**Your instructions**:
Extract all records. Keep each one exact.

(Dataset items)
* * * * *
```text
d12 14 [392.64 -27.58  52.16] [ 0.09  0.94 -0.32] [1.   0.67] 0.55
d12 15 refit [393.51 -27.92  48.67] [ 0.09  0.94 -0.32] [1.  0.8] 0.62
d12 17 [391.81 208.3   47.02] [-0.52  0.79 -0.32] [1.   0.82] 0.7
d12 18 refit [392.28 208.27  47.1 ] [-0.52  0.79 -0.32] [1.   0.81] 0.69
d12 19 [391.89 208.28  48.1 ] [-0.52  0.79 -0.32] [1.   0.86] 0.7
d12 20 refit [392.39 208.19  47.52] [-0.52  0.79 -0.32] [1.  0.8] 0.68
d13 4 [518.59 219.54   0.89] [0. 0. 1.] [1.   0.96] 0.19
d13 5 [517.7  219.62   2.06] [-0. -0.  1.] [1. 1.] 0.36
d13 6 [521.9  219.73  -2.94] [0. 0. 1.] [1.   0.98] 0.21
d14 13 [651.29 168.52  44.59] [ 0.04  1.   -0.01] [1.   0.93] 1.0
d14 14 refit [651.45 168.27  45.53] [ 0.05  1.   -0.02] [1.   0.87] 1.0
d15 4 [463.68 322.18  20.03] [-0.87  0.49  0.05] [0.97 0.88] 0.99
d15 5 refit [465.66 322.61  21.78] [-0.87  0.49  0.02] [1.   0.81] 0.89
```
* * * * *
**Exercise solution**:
```text
d12 14 [392.64 -27.58  52.16] [ 0.09  0.94 -0.32] [1.   0.67] 0.55
d12 15 refit [393.51 -27.92  48.67] [ 0.09  0.94 -0.32] [1.  0.8] 0.62
d12 17 [391.81 208.3   47.02] [-0.52  0.79 -0.32] [1.   0.82] 0.7
d12 18 refit [392.28 208.27  47.1 ] [-0.52  0.79 -0.32] [1.   0.81] 0.69
d12 19 [391.89 208.28  48.1 ] [-0.52  0.79 -0.32] [1.   0.86] 0.7
d12 20 refit [392.39 208.19  47.52] [-0.52  0.79 -0.32] [1.  0.8] 0.68
d13 4 [518.59 219.54   0.89] [0. 0. 1.] [1.   0.96] 0.19
d13 5 [517.7  219.62   2.06] [-0. -0.  1.] [1. 1.] 0.36
d13 6 [521.9  219.73  -2.94] [0. 0. 1.] [1.   0.98] 0.21
d14 13 [651.29 168.52  44.59] [ 0.04  1.   -0.01] [1.   0.93] 1.0
d14 14 refit [651.45 168.27  45.53] [ 0.05  1.   -0.02] [1.   0.87] 1.0
d15 4 [463.68 322.18  20.03] [-0.87  0.49  0.05] [0.97 0.88] 0.99
d15 5 refit [465.66 322.61  21.78] [-0.87  0.49  0.02] [1.   0.81] 0.89
```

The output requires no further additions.